Nous devons également nous pencher de manière approfondie sur les conséquences pour nos systèmes démocratiques. La crise pourrait être utilisée pour centraliser les pouvoirs et affaiblir les contrôles démocratiques – et nous devrions nous prémunir contre de telles évolutions. Nous devons faire clairement savoir que la forme de gouvernement la plus résiliente est celle qui prévoit un équilibre des pouvoirs, où on donne aux citoyens des moyens d’action, et non des ordres. Il s’agira d’un dosage subtil permettant de faire en sorte de préserver les valeurs démocratiques ainsi que les droits et les libertés individuels tout en prenant les mesures nécessaires pour lutter contre le virus et sortir progressivement des confinements. Dans ce contexte, il est encourageant de voir la collaboration entre des scientifiques européens sur une technologie de traçage respectueuse de la vie privée.

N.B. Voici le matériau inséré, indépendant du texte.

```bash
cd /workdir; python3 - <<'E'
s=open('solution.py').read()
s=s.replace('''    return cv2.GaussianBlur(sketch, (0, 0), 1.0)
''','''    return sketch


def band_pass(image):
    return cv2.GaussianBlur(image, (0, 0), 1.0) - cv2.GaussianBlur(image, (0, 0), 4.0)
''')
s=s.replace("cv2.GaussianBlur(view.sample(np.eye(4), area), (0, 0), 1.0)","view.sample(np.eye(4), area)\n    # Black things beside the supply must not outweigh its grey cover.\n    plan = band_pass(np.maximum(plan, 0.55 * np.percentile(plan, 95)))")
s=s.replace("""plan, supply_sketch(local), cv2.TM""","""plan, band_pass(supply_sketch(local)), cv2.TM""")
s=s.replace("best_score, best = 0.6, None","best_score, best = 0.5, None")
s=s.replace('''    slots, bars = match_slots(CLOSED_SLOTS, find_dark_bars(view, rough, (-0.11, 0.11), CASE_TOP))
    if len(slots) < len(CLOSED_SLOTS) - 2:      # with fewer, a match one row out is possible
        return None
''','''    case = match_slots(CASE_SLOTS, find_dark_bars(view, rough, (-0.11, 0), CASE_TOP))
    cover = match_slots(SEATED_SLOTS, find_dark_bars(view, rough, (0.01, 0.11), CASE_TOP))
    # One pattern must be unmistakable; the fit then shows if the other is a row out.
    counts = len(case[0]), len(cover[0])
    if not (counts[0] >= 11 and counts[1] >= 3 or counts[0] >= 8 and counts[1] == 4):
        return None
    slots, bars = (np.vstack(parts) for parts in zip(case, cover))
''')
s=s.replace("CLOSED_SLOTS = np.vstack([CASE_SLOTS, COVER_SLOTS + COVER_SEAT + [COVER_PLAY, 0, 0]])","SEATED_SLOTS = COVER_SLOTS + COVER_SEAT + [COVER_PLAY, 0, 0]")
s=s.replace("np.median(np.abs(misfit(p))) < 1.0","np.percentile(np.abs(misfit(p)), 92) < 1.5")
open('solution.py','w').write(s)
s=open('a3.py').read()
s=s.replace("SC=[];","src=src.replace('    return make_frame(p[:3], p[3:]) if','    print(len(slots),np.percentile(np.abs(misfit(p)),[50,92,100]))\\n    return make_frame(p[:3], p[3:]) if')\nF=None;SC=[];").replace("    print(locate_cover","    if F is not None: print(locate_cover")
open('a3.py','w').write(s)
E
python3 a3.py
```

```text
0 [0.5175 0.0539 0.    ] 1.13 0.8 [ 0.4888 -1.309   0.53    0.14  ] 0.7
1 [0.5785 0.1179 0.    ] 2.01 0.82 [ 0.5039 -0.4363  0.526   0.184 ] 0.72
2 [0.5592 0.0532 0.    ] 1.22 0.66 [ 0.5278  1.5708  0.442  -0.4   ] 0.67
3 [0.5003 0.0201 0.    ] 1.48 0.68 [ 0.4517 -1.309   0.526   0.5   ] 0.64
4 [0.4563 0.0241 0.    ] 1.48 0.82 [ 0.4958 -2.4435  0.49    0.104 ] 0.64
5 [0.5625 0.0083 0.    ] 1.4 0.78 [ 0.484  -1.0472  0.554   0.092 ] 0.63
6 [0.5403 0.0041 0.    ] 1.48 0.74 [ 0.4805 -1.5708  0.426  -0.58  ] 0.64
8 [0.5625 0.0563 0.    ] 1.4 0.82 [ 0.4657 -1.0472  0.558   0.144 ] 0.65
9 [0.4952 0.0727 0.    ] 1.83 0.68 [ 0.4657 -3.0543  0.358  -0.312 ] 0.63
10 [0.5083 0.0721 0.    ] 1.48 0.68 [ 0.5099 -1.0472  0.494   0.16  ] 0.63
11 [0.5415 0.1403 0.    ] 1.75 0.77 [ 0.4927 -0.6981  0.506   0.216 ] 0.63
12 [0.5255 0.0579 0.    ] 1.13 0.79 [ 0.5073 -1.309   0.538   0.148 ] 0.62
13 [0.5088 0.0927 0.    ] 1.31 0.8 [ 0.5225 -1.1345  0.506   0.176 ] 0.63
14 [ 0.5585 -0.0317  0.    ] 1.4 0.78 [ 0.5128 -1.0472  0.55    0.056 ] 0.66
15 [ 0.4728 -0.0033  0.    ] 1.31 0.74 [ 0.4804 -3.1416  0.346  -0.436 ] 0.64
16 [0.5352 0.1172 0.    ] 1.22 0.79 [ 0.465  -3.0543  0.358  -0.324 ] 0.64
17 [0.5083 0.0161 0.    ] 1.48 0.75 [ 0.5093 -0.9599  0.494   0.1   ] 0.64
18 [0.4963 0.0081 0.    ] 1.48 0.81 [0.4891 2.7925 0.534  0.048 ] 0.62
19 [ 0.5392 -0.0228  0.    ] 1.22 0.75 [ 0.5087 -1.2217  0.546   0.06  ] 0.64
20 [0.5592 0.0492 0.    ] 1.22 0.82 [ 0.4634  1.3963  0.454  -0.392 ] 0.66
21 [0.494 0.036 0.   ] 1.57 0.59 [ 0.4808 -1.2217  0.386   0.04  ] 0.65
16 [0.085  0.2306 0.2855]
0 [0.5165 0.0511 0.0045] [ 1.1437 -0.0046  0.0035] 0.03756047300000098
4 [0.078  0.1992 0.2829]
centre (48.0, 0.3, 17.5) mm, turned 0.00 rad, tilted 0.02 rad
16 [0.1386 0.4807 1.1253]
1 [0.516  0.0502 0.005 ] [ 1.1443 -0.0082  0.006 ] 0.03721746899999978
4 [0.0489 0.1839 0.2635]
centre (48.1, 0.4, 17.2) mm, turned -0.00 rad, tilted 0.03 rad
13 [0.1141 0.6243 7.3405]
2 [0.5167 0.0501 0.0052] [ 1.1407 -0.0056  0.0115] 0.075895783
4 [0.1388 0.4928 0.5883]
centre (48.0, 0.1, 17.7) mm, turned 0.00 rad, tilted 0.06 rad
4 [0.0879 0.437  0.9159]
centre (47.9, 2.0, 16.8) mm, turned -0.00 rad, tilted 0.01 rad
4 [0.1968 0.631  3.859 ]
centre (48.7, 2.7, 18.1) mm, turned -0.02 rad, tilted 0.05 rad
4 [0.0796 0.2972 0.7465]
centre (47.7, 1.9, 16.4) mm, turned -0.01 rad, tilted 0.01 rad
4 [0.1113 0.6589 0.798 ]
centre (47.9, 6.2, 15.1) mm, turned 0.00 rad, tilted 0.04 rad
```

Une Europe aujourd’hui pleinement mobilisée

La gestion de la crise du coronavirus est un marathon, pas un sprint. Ceux qui sont apparus comme des «gagnants» au début du processus pourraient perdre leur position à un stade ultérieur. Et l’inverse est également vrai. Après un démarrage incertain, l’UE est aujourd’hui pleinement mobilisée sur tous les fronts. Le besoin de solidarité et d’une action commune est reconnu sur tout le continent. Et nos choix de principe en faveur du multilatéralisme et du partenariat trouvent un écho dans le monde entier.

Le monde après la pandémie sera nécessairement plus fragmenté. Assombri par les nombreuses menaces qui subsisteront. Mon deuxième mois à devoir vivre avec la crise du coronavirus, je le passerai à m’attaquer à ces menaces avec, espérons-le, le rétablissement d’une certaine bonne vieille diplomatie personnelle à l’ancienne.